Health and Climate Related Properties of Organic Aerosol

While my expertise is chemical characterization of atmospheric organic compounds, I collaborate with many colleagues to discover the underlying relationship between chemical composition and physical properties of organic compounds.

Figure source: Verma et al. 2015 EST.

Oxidative Potential

We care about aerosol in the atmosphere because it is toxic. In collaboration with Professor Weber, we showed that among all the OA sources, OA from biomass burning has the largest capability to generate reactive oxygen species (ROS). This finding highlights the impacts of biomass burning emissions on human health. We also characterized the toxicity of OA from various precursors in laboratory chamber study and found that OA from anthopogenic aromatics generally has larger oxidative potential than OA from biogenic VOCs.

Related Publications:

  • Verma, V.; Fang, T.; Xu, L.; Peltier, R. E.; Russell, A. G.; Ng, N. L.; Weber, R. J., Organic Aerosols Associated with the Generation of Reactive Oxygen Species (ROS) by Water-Soluble PM2.5. Environ Sci Technol 2015, 49 (7), 4646-4656 (link).
  • Tuet, W. Y.; Chen, Y.; Xu, L.; Fok, S.; Gao, D.; Weber, R. J.; Ng, N. L., Chemical oxidative potential of secondary organic aerosol (SOA) generated from the photooxidation of biogenic and anthropogenic volatile organic compounds. Atmos. Chem. Phys. 2017, 17, (2), 839-853 (link).

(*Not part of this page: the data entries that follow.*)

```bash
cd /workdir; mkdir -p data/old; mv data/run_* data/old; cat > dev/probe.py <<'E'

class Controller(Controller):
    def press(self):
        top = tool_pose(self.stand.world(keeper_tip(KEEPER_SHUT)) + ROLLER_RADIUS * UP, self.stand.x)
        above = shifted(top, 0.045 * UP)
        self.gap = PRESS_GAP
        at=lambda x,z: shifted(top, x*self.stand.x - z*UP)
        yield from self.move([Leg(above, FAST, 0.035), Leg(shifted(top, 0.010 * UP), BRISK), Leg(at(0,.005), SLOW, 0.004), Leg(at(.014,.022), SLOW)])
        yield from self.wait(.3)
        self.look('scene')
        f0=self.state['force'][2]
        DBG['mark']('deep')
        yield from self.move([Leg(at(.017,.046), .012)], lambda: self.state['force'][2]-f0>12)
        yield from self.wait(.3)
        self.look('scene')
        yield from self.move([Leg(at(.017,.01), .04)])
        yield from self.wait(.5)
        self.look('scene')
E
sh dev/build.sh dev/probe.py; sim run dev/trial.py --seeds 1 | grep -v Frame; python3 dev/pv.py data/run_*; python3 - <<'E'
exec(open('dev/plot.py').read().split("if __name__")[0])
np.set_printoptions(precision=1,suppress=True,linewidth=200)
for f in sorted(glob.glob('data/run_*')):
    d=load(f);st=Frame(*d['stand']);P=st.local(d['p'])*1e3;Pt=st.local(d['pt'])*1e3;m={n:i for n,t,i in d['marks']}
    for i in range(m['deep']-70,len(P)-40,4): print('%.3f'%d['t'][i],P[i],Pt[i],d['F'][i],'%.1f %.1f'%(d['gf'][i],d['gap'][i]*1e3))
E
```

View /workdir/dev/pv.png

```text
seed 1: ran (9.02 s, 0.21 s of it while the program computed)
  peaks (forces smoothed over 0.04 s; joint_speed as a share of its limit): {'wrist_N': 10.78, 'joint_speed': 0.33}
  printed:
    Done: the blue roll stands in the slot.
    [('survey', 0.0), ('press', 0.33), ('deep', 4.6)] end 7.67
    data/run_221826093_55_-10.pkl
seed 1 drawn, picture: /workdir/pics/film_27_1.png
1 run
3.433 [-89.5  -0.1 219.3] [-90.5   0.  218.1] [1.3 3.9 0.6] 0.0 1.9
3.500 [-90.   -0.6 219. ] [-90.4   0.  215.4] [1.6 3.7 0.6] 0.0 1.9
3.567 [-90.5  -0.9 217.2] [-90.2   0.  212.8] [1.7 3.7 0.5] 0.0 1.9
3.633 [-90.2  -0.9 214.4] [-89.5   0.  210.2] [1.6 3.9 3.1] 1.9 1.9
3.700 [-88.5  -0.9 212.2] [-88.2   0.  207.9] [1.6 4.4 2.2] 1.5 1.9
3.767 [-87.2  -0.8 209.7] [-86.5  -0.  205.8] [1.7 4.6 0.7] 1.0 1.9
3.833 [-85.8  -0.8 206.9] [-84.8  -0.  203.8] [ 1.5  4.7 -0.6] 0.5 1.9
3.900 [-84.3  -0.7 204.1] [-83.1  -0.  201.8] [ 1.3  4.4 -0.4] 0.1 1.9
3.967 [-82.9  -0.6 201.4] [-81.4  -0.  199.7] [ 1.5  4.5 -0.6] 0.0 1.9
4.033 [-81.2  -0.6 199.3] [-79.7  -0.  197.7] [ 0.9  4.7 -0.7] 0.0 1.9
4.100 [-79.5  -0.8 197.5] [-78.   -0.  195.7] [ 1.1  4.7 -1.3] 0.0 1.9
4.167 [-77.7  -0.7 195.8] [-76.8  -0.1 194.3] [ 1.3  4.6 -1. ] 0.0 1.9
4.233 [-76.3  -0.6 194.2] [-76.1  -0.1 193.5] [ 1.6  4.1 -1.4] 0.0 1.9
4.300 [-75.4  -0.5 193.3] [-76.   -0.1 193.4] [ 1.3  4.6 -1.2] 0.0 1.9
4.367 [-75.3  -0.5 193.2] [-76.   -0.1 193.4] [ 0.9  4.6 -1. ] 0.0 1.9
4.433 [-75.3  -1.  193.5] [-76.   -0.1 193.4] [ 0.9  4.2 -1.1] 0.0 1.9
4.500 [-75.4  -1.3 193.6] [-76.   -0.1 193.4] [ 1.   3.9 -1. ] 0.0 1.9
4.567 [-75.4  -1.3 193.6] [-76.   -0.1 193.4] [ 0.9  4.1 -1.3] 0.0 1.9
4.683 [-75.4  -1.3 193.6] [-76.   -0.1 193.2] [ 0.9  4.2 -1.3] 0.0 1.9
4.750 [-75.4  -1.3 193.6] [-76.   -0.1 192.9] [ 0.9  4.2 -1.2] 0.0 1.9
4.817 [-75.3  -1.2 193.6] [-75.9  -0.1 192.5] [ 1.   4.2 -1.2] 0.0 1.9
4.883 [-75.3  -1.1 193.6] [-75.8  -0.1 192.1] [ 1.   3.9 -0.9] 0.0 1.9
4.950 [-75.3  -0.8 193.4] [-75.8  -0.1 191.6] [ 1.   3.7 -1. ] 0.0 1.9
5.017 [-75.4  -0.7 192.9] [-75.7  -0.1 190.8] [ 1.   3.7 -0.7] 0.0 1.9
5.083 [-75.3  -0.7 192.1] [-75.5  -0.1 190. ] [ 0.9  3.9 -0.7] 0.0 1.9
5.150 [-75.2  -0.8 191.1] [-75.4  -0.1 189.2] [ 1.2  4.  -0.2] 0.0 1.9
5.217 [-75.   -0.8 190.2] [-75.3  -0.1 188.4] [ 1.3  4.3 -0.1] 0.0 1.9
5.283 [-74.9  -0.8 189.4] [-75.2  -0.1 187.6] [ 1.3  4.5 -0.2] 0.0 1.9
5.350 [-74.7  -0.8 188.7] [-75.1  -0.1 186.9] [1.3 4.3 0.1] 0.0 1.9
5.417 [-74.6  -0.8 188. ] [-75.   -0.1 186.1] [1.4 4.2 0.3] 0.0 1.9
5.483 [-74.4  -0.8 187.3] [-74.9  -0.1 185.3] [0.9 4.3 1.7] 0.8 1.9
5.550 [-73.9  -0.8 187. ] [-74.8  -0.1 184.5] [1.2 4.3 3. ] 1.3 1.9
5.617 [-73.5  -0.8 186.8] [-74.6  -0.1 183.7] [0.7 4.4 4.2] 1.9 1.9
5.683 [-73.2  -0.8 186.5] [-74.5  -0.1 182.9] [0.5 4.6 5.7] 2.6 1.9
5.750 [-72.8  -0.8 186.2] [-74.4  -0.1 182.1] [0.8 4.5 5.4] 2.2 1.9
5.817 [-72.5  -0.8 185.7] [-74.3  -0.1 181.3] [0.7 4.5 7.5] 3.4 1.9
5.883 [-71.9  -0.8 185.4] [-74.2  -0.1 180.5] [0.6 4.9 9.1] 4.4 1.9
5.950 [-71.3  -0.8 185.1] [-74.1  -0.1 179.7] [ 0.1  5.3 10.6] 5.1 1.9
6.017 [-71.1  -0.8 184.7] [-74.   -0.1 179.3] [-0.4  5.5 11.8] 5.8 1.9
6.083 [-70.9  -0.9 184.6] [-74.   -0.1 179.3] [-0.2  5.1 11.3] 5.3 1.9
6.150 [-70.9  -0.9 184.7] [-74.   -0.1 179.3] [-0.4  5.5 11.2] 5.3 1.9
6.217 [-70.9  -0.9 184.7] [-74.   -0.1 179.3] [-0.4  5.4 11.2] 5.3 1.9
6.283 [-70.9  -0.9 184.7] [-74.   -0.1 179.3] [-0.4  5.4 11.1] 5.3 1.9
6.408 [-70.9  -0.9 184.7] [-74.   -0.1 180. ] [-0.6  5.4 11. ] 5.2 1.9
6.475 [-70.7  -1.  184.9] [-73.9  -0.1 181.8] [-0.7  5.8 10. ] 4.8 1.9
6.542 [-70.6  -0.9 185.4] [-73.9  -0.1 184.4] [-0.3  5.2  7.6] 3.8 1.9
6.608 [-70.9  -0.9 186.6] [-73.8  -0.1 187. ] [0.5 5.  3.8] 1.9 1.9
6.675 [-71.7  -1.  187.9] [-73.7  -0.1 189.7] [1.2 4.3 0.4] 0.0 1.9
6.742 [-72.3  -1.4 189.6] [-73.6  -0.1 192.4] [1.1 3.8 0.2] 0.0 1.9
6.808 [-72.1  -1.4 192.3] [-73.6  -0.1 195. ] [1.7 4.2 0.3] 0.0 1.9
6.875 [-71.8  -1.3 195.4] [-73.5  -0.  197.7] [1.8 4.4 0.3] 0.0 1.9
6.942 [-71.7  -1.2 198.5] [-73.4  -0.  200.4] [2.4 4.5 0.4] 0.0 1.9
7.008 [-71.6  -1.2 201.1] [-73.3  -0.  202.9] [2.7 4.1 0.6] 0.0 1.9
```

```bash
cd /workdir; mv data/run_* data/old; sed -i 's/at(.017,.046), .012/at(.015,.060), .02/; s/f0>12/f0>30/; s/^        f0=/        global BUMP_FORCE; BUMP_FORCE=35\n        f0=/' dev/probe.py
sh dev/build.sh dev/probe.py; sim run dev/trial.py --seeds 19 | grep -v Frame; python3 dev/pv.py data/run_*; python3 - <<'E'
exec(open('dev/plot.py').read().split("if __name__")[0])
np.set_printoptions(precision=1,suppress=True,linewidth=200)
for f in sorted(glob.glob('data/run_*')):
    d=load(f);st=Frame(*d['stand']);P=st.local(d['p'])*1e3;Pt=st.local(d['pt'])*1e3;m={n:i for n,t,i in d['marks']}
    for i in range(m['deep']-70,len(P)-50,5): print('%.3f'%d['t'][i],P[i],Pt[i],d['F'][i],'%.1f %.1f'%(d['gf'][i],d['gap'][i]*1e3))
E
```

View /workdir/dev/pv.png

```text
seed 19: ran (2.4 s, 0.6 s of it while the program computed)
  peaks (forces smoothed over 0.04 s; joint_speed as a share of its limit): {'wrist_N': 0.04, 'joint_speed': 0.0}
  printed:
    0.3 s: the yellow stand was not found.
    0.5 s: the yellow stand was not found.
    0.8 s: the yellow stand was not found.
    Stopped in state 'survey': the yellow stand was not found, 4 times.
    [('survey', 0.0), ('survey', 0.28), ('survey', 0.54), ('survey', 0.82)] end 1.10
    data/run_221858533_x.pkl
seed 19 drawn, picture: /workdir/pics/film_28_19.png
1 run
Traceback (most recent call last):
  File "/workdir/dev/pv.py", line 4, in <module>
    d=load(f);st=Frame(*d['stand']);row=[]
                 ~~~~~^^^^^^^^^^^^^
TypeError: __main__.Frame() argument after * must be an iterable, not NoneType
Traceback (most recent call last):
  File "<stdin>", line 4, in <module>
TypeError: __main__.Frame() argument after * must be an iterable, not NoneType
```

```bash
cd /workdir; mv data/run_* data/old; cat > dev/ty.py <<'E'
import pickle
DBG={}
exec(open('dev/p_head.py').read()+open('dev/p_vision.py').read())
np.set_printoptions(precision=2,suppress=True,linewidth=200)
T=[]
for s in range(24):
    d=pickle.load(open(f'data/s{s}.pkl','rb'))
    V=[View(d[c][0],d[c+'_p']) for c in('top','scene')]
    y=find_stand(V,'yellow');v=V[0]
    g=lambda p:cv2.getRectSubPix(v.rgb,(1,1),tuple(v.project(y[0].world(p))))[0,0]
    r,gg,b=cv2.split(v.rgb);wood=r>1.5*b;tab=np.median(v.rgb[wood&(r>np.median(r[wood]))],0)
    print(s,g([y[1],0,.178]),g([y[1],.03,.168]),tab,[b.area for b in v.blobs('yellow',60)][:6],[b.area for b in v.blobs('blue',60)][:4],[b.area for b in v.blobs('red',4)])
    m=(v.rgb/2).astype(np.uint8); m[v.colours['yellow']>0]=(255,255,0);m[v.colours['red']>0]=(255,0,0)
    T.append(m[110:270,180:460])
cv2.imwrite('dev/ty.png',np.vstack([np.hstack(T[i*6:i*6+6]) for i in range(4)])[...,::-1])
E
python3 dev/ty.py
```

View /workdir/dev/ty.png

Figure source: Washenfelder et al. 2015 GRL.

Light Absorption

We care about aerosol in the atmosphere because it can interact with light and influence our climate. Brown carbon is a class of light-absorbing organic compounds. In collaboration with Dr. Washenfelder, we showed that the majority of brown carbon in the southeastern U.S. is associated with biomass burning. (Again, biomass burning. You may understand why I starts to study the biomass burning). The light absorption of brown carbon can exaggerate global warming, which in turn increases the frequency of wildfires and emits more brown carbon. This positive feedback causes severely adverse impacts on future climate.

Related Publications:

  • Washenfelder, R. A.; Attwood, A. R.; Brock, C. A.; Guo, H.; Xu, L.; Weber, R. J.; Ng, N. L.; Allen, H. M.; Ayres, B. R.; Baumann, K.; Cohen, R. C.; Draper, D. C.; Duffey, K. C.; Edgerton, E.; Fry, J. L.; Hu, W. W.; Jimenez, J. L.; Palm, B. B.; Romer, P.; Stone, E. A.; Wooldridge, P. J.; Brown, S. S., Biomass burning dominates brown carbon absorption in the rural southeastern United States. Geophysical Research Letters 2015, 2014GL062444 (link).
  • Liu, S.; Aiken, A. C.; Gorkowski, K.; Dubey, M. K.; Cappa, C. D.; Williams, L. R.; Herndon, S. C.; Massoli, P.; Fortner, E. C.; Chhabra, P. S.; Brooks, W. A.; Onasch, T. B.; Jayne, J. T.; Worsnop, D. R.; China, S.; Sharma, N.; Mazzoleni, C.; Xu, L.; Ng, N. L.; Liu, D.; Allan, J. D.; Lee, J. D.; Fleming, Z. L.; Mohr, C.; Zotter, P.; Szidat, S.; Prevot, A. S. H., Enhanced light absorption by mixed source black and brown carbon particles in UK winter. Nat Commun 2015, 6 (link).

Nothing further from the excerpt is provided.